If your professor wrote the book, READ THE BOOK - KNOW THE BOOK - YOU WILL BE TESTED ON IT. If you need to skip a class, skip the one where the prof wrote the textbook him/herself. I used to infuriate friends who attended every class and got a C -- "how did we get Cs and you got an A and hardly ever went to class?" Because the prof wrote the book, and I read every word like it was the Bible, assuming the prof would think each word was sacred.

If the prof didn't write the book, your butt better be in the seat, however.

Check out the opportunities available at your school to take a semester abroad. Many schools offer study at a foreign university for the same tuition as you're already paying at home. All you need is airfare, and money for a Eurail pass (and food on your travels). If you can't afford it, then you'll know to get TWO jobs over the summer so that you can. This is a lot of people's biggest regret about college - they they didn't get the opportunity to broaden their horizons and open their minds on the cheap. It makes for a truly educated person.

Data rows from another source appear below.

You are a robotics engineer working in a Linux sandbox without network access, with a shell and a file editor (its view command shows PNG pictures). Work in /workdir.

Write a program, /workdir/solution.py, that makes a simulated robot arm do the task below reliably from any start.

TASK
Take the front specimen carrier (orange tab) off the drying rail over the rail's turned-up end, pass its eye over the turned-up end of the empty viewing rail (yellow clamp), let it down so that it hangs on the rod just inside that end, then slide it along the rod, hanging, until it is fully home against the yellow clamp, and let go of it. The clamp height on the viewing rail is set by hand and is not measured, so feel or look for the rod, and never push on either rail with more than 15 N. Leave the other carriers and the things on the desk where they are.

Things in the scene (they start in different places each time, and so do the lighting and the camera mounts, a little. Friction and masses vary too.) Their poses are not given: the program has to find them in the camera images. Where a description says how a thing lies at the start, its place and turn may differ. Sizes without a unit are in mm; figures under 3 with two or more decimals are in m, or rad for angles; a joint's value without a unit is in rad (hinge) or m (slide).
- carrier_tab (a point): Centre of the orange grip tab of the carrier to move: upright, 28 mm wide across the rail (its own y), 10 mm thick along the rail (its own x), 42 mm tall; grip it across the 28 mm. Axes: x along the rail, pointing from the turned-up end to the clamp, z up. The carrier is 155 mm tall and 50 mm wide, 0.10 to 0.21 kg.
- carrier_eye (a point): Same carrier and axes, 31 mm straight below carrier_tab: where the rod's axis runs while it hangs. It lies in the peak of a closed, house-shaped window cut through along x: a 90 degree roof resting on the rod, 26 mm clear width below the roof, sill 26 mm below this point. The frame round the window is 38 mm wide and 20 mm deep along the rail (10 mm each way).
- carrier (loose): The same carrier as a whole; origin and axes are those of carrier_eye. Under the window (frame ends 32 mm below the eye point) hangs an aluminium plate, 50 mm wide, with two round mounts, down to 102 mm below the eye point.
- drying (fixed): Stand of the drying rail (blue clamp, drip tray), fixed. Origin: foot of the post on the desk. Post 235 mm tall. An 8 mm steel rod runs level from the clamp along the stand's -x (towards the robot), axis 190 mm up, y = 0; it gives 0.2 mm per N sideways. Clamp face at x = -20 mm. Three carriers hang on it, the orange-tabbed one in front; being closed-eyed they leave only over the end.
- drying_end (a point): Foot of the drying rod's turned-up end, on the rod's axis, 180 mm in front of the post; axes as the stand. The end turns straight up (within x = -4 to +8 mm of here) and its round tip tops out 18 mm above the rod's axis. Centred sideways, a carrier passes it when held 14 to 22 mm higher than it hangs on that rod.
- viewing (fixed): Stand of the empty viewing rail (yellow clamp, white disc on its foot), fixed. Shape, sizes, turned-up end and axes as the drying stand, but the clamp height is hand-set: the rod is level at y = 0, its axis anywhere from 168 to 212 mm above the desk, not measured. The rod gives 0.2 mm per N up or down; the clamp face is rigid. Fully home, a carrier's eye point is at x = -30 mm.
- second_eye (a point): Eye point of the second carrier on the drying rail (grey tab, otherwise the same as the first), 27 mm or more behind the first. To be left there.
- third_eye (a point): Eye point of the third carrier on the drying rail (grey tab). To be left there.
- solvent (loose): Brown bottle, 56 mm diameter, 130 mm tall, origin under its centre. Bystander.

Join a professional organization (Marketing Club, etc.) in your major - you'll hear about the internships and jobs before everyone else.

Read up on the stats on STDs. If you heard about a lottery where you had a 40% of winning, you'd buy a ticket, right? Well, assume that you have an even-better chance of picking up a fertility-ruining or really damned annoying STD if you're hooking up without protection. I do a lot of work on herpes meds, and trust me, the stats are JAW-DROPPING.

If you want to be a party girl, be disciplined after dinner. While you're friends are hanging out, watching TV or whatever they do after dinner, hit the books, hit the computer. Do the reading, do the exercises, write the paper. Then go out to the Skeller that night with a clear conscience.

If the gym is a zoo, check out the pool. It's great excercise, and not nearly as mobbed as the weight or cardio machines. It's also very calming, and great for the posture. But don't get chlorine hair - wear a cap.